Using predictive analytics to more accurately estimate the cost of a claim, thereby setting accurate reserves, is one example of how predictive analytics takes an organization to a higher level of effectiveness. Intelligent use of predictive analytics can yield greater measureable cost savings and competitive advantage for an organization.
Both analytics approaches are important to optimizing the effects of claim and medical management, along with cost control. Still, there are challenging hurdles that must be overcome to effectively implement analytics in the Workers’ Comp industry. The challenges relate to how people perceive sufficient application of the process.
Crimes against analytics in Workers’ Comp relate to how the data is selected and applied. The Workers’ Comp industry has truckloads of data—quantity of data is not the problem. The trouble for analytics in Workers’ Comp is data collection, integration and, too often, narrow understanding of what type of data should be tapped for analytics.
A well-known fact is that Workers’ Comp data lives in separate silos. The fact that relevant and important data resides in disparate locations and sometimes in different companies is not a small problem, but it is very manageable problem technologically. Data from different sources can be readily transferred and integrated. Of greater concern is the resistance to gathering and integrating all the relevant data in order to perform adequate analytics, analytics that will enlighten operations. For instance, many think bill review data is enough.

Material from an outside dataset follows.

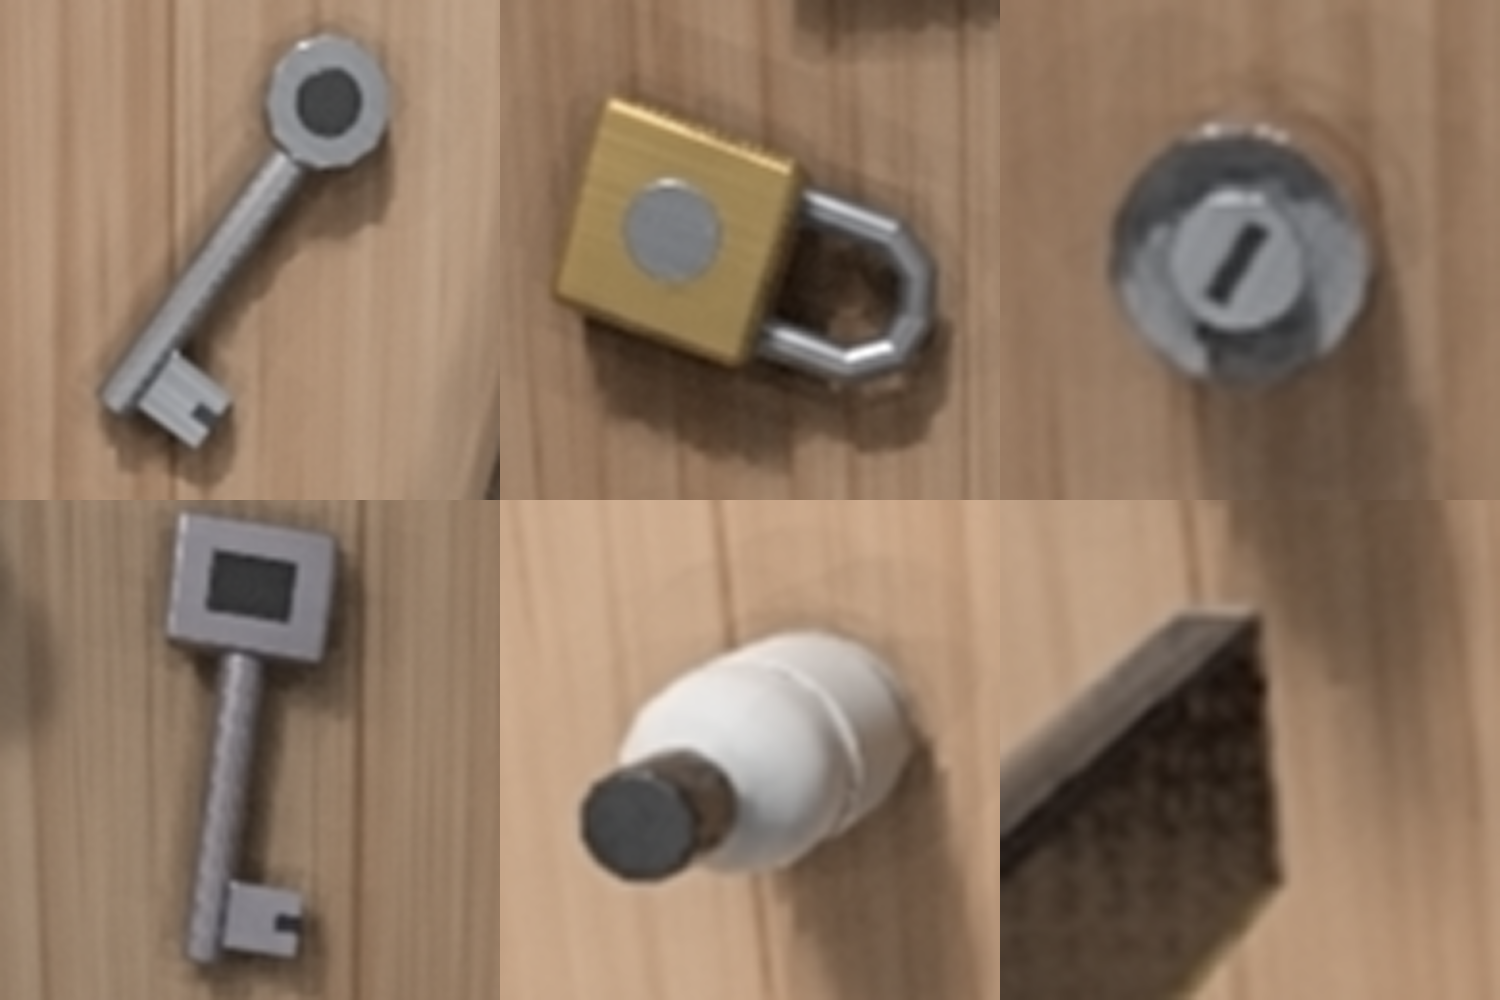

One reason people rely on bill review data is that it is the most plentiful and accessible. Nearly all medical bills in Workers’ Comp are run through bill review systems. Conveniently, different bill review systems contain the same range of data, that which is generated from standardized medical billing formats. The formats are those required by CMS (Centers for Medicare and Medicaid Services) such as HCFA-1500 (Health Care Finance Authority) and the UB-04 (Uniform Billing-2004). Medical billers use those standard billing formats for Medicare and Medicaid and typically use the same formats for Workers’ Comp billing. In some places, the formats are required. Standardized formatted data are run through bill review systems, making the data not only prolific, but relatively uniform.
Bill review data is detailed and specific. ICD-9 diagnostic codes and other standardized charge codes, such as CPT codes (Current Procedural Terminology) are available. The treatment process, treatment providers, and recommended payment can be derived from bill review data. However, actual paid costs, non-medical costs, and treatment effectiveness measured in terms of actual outcomes cannot.

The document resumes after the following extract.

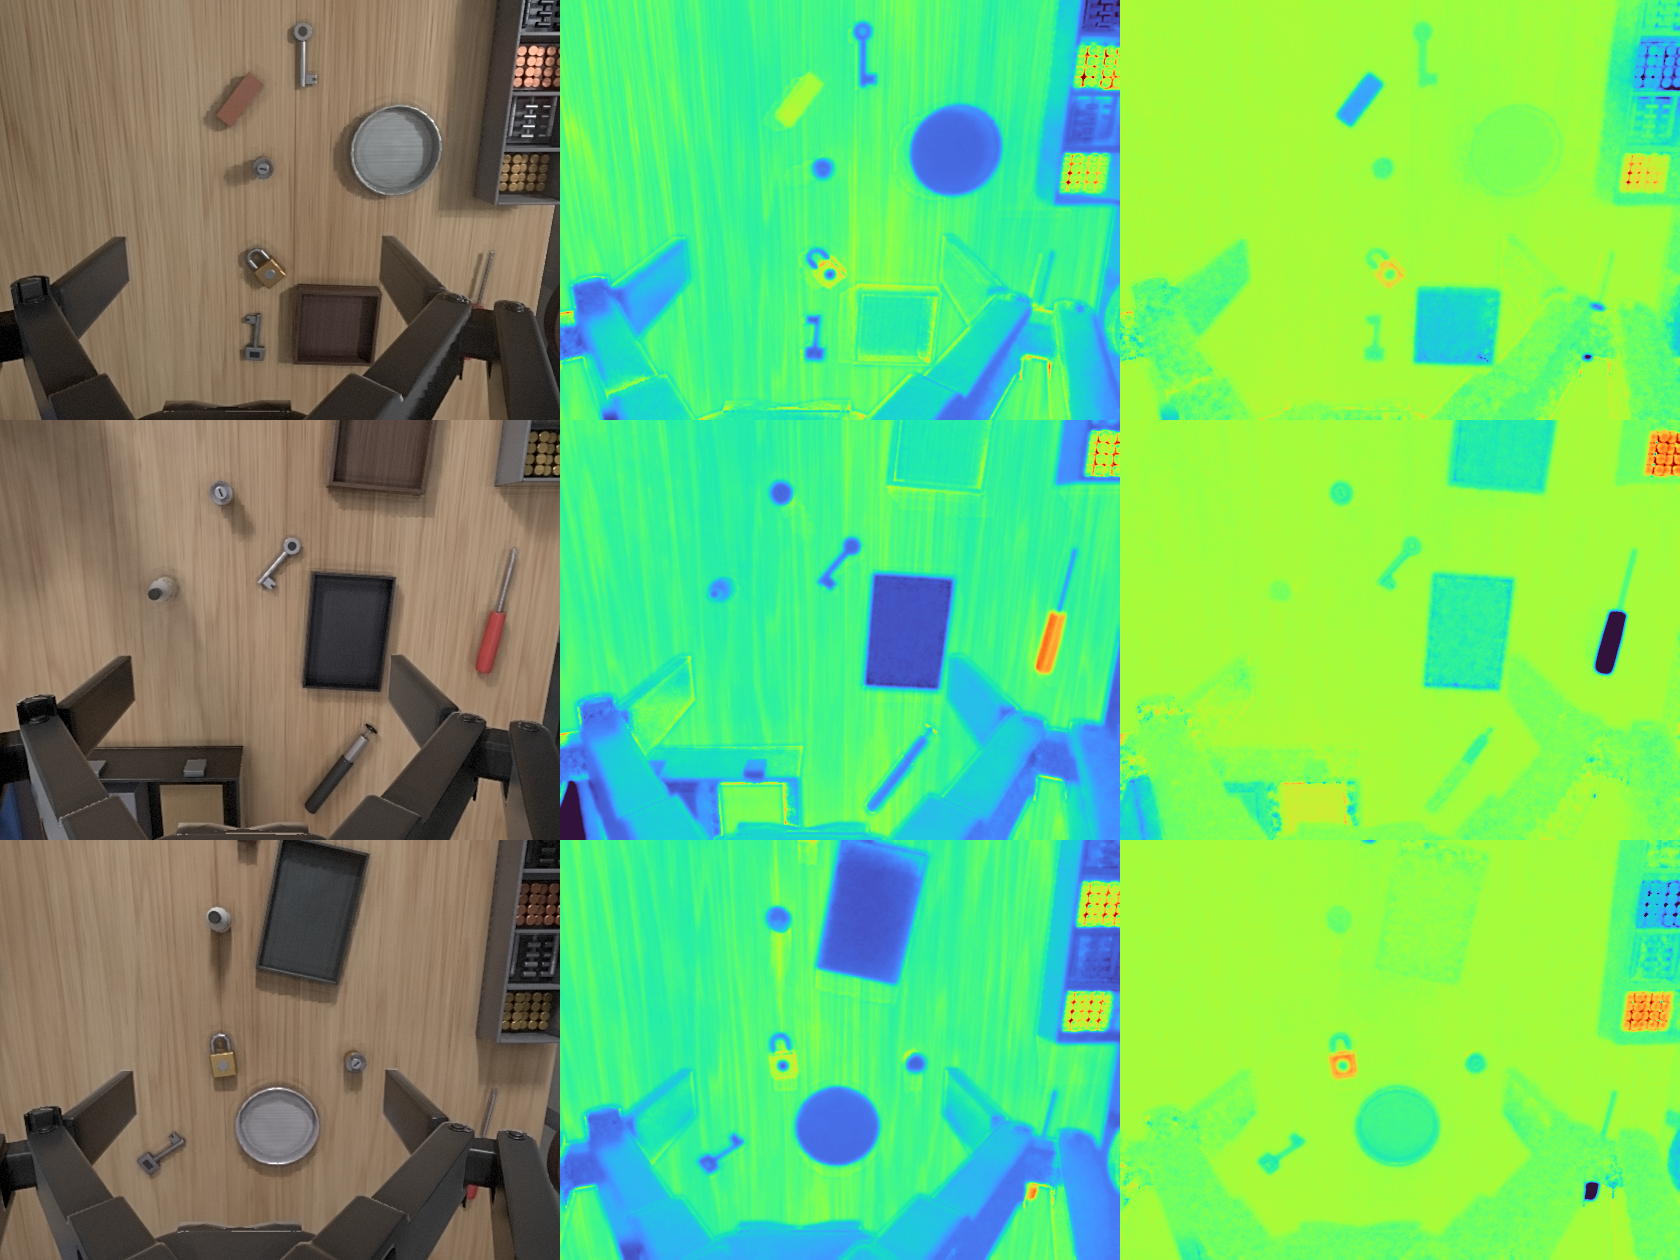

Analysis of the medical treatment process and provider performance in terms of claim outcome or the actual claim cost cannot be derived from bill review data. Claims level data is needed to shed light on provider performance in terms of return to work, indemnity costs, litigation, as well as the duration and outcome of a claim. At a minimum, claims level data should be combined with bill review data for meaningful analytics. Moreover, predictive analytics is without foundation when applied to bill review data only.
It’s true, one can use descriptive statistics of bill review data to capture and understand trends in injury types, treatment processes and billed costs, but little beyond that. Bill review data alone will not reveal comprehensive actual claim costs or illuminate treatment effectiveness, provider performance, total cost of the claim or outcomes because it represents only a portion of claim information. First class analytics, that which produces predictive, actionable information cannot be limited to bill review data. Those who say bill review data is enough are mislead.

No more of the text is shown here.